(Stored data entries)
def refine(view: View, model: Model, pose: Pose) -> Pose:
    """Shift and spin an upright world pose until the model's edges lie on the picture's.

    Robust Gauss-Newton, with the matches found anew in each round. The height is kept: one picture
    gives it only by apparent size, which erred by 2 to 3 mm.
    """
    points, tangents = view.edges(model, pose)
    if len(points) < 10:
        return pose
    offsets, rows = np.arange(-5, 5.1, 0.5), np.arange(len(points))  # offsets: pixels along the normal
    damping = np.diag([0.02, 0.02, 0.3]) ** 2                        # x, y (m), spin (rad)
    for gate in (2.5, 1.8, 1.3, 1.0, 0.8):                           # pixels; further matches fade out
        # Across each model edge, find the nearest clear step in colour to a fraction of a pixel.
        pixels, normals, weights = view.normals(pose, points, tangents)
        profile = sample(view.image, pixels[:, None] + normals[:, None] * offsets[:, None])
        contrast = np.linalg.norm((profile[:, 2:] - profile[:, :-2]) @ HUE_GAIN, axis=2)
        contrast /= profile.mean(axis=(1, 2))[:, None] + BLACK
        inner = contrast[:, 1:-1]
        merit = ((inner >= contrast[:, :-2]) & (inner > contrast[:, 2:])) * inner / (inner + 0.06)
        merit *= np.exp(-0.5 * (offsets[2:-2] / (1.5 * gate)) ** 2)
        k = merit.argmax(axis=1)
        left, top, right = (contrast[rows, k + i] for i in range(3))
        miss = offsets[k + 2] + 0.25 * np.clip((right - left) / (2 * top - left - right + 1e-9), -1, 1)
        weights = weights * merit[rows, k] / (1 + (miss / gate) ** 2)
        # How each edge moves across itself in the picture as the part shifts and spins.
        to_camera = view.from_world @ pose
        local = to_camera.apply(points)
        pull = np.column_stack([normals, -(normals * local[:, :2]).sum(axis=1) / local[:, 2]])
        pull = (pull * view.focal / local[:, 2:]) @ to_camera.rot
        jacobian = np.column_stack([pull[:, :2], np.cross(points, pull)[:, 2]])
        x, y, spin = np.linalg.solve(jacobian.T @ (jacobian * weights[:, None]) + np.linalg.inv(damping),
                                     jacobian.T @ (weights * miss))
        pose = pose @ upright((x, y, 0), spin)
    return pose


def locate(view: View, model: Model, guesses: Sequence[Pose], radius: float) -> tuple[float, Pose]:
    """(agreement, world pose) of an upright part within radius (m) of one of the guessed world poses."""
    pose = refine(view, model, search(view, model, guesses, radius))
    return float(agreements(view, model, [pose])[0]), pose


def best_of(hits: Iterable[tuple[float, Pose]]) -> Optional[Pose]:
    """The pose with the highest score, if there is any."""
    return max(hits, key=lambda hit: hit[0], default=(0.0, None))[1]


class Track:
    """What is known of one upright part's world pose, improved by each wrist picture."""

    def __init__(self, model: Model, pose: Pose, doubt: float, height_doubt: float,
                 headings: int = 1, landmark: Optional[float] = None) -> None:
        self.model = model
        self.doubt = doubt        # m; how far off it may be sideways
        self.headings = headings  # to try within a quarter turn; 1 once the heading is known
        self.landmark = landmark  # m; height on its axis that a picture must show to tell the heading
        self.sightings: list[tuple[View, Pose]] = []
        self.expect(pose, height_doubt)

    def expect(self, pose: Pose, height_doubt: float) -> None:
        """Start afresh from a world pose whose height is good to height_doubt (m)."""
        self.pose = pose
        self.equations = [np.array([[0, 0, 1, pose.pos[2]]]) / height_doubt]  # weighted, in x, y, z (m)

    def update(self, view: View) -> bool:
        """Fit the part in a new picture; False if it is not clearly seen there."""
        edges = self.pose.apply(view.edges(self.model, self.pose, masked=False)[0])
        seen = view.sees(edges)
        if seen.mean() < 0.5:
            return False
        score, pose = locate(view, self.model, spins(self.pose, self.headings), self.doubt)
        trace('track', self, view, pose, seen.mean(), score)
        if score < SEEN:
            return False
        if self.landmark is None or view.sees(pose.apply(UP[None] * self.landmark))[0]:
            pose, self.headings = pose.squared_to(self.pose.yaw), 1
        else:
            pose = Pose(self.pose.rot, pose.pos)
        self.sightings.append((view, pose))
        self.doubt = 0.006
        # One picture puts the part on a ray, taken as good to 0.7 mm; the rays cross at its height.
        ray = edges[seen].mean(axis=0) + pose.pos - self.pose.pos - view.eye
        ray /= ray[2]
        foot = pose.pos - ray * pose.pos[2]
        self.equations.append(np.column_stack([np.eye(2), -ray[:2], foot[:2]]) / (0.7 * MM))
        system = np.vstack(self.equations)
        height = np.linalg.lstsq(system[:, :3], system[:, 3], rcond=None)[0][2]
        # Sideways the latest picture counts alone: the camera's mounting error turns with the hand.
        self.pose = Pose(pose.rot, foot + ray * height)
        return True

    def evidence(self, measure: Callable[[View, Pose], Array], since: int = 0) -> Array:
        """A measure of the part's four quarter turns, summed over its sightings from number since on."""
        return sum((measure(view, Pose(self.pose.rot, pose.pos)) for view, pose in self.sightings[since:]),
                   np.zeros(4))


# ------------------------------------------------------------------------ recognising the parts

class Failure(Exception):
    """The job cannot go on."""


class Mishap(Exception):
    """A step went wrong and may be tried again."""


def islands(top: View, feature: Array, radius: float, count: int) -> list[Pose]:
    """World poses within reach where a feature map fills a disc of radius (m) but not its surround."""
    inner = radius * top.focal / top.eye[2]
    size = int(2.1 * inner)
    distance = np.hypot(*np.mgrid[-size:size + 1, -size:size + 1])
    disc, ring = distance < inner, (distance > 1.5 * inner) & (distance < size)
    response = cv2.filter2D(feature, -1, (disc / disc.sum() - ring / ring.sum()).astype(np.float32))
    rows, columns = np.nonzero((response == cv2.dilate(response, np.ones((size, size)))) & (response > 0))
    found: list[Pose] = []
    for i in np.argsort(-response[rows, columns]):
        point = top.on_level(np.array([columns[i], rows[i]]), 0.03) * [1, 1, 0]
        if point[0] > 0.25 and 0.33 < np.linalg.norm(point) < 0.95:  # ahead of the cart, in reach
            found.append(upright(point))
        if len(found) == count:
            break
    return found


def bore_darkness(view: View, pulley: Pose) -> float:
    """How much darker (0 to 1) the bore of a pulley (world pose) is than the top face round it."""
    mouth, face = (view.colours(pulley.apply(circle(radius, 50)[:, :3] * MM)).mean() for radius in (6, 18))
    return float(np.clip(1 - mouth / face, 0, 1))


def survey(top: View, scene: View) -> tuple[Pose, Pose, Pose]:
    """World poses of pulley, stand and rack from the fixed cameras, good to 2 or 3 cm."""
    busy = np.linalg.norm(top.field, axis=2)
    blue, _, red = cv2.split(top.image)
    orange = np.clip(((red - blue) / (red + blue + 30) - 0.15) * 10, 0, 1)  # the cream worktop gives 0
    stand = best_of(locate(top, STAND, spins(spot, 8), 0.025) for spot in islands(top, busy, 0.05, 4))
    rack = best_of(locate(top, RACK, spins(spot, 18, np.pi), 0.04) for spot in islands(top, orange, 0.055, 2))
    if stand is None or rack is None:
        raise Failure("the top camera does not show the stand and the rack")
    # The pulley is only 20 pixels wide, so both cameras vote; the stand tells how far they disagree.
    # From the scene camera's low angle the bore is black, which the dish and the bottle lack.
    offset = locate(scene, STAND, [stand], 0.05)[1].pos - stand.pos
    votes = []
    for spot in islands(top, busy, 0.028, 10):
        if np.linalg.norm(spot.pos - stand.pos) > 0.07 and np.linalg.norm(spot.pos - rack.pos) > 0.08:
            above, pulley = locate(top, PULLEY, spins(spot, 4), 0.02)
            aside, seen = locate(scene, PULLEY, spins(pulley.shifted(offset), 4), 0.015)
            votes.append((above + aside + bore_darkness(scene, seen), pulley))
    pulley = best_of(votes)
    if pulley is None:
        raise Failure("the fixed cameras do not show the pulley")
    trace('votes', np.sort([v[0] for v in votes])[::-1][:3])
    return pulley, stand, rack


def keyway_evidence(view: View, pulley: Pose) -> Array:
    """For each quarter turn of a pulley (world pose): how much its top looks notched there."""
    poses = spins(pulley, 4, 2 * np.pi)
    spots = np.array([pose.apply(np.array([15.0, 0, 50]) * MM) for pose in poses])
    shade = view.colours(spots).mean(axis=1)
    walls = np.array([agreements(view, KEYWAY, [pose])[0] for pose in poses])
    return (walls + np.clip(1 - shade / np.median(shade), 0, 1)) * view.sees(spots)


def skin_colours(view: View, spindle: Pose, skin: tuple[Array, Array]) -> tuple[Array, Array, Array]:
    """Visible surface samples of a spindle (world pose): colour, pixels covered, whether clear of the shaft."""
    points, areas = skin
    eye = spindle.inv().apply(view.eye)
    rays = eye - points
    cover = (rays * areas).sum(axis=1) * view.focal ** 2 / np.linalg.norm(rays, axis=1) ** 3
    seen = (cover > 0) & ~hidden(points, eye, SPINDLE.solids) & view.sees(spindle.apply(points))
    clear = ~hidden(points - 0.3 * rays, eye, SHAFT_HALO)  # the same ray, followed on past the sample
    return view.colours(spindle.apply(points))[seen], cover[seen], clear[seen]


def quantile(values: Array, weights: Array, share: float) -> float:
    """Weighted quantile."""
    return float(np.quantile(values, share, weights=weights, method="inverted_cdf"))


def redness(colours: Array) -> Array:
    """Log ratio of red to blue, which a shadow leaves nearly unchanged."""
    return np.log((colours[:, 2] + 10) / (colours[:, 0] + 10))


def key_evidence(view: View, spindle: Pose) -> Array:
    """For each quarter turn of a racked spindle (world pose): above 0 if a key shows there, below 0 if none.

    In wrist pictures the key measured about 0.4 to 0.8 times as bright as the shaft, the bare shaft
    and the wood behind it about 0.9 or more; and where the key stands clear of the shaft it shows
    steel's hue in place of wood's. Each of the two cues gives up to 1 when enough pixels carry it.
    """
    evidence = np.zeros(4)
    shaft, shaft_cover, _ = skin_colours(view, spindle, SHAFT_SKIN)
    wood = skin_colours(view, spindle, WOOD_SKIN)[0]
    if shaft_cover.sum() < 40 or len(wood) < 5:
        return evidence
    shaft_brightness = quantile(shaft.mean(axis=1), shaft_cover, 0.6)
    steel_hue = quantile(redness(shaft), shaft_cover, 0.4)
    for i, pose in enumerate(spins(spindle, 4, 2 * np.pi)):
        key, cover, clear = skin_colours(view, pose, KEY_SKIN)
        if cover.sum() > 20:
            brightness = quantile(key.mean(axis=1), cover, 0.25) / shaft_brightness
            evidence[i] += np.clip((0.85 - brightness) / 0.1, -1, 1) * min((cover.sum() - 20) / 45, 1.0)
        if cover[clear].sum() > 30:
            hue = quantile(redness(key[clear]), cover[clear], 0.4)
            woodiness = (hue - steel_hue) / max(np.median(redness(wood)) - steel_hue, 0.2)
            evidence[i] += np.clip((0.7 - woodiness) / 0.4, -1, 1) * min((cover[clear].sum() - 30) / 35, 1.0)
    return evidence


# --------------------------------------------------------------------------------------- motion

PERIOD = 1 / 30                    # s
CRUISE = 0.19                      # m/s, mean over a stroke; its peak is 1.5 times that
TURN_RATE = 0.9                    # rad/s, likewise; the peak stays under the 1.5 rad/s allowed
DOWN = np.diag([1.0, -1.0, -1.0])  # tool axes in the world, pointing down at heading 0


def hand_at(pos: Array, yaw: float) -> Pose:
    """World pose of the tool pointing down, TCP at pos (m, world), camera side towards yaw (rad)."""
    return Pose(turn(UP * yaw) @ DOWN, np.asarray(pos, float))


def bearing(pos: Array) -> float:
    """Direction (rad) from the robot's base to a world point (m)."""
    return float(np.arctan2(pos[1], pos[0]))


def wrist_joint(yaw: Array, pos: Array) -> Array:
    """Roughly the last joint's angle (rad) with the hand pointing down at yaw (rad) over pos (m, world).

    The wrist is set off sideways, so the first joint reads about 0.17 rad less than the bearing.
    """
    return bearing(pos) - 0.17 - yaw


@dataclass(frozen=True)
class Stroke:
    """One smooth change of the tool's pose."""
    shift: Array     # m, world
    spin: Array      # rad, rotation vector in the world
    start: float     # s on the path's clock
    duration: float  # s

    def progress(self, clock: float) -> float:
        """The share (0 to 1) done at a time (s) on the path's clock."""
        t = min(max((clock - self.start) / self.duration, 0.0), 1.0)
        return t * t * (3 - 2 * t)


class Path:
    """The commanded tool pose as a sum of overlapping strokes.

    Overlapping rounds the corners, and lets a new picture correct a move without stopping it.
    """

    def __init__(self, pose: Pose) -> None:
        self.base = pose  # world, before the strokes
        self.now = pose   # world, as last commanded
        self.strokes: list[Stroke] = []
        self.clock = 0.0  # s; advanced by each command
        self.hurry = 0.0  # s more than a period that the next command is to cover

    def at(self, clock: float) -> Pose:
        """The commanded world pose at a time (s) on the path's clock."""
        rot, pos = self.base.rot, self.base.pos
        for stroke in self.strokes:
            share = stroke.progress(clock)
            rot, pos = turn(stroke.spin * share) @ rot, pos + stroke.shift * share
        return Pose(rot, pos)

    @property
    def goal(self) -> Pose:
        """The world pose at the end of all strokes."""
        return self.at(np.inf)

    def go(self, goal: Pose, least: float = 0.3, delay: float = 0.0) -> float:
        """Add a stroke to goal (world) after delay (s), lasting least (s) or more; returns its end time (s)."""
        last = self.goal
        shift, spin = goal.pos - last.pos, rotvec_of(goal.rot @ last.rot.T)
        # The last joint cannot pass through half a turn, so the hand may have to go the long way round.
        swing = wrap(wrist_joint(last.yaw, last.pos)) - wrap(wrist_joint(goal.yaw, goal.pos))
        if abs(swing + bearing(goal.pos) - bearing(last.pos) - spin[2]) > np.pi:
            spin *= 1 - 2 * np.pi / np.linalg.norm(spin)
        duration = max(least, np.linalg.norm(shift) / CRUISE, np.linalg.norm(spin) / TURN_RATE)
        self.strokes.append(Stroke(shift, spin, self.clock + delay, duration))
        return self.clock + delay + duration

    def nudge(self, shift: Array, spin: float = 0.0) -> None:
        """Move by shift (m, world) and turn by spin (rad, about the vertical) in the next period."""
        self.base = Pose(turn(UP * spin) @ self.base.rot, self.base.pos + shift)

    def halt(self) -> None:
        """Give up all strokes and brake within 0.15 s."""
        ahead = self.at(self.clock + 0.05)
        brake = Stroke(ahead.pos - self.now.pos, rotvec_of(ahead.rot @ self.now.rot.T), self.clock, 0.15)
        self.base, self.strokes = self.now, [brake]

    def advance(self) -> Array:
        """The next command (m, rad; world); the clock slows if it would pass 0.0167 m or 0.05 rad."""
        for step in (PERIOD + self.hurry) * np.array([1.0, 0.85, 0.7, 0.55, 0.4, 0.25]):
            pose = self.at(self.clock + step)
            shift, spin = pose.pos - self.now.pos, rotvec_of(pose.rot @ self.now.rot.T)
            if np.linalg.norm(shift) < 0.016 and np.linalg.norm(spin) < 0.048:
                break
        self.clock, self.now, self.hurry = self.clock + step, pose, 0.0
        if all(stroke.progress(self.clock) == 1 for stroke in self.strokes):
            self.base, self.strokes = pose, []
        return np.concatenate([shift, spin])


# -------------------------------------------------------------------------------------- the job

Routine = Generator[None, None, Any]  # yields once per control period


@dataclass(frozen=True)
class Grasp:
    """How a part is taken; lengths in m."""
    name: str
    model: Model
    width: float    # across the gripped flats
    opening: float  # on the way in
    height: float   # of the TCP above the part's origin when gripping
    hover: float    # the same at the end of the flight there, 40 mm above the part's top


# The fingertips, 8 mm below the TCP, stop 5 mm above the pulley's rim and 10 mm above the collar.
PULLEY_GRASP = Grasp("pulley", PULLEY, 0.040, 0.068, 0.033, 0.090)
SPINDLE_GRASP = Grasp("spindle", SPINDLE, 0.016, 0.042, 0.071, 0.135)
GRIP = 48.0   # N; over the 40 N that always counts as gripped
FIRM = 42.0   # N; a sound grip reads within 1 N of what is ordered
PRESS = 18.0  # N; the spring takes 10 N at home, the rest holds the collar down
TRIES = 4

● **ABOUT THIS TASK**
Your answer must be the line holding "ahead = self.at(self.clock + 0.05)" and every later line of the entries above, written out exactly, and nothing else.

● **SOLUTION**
        ahead = self.at(self.clock + 0.05)
        brake = Stroke(ahead.pos - self.now.pos, rotvec_of(ahead.rot @ self.now.rot.T), self.clock, 0.15)
        self.base, self.strokes = self.now, [brake]

    def advance(self) -> Array:
        """The next command (m, rad; world); the clock slows if it would pass 0.0167 m or 0.05 rad."""
        for step in (PERIOD + self.hurry) * np.array([1.0, 0.85, 0.7, 0.55, 0.4, 0.25]):
            pose = self.at(self.clock + step)
            shift, spin = pose.pos - self.now.pos, rotvec_of(pose.rot @ self.now.rot.T)
            if np.linalg.norm(shift) < 0.016 and np.linalg.norm(spin) < 0.048:
                break
        self.clock, self.now, self.hurry = self.clock + step, pose, 0.0
        if all(stroke.progress(self.clock) == 1 for stroke in self.strokes):
            self.base, self.strokes = pose, []
        return np.concatenate([shift, spin])


# -------------------------------------------------------------------------------------- the job

Routine = Generator[None, None, Any]  # yields once per control period


@dataclass(frozen=True)
class Grasp:
    """How a part is taken; lengths in m."""
    name: str
    model: Model
    width: float    # across the gripped flats
    opening: float  # on the way in
    height: float   # of the TCP above the part's origin when gripping
    hover: float    # the same at the end of the flight there, 40 mm above the part's top


# The fingertips, 8 mm below the TCP, stop 5 mm above the pulley's rim and 10 mm above the collar.
PULLEY_GRASP = Grasp("pulley", PULLEY, 0.040, 0.068, 0.033, 0.090)
SPINDLE_GRASP = Grasp("spindle", SPINDLE, 0.016, 0.042, 0.071, 0.135)
GRIP = 48.0   # N; over the 40 N that always counts as gripped
FIRM = 42.0   # N; a sound grip reads within 1 N of what is ordered
PRESS = 18.0  # N; the spring takes 10 N at home, the rest holds the collar down
TRIES = 4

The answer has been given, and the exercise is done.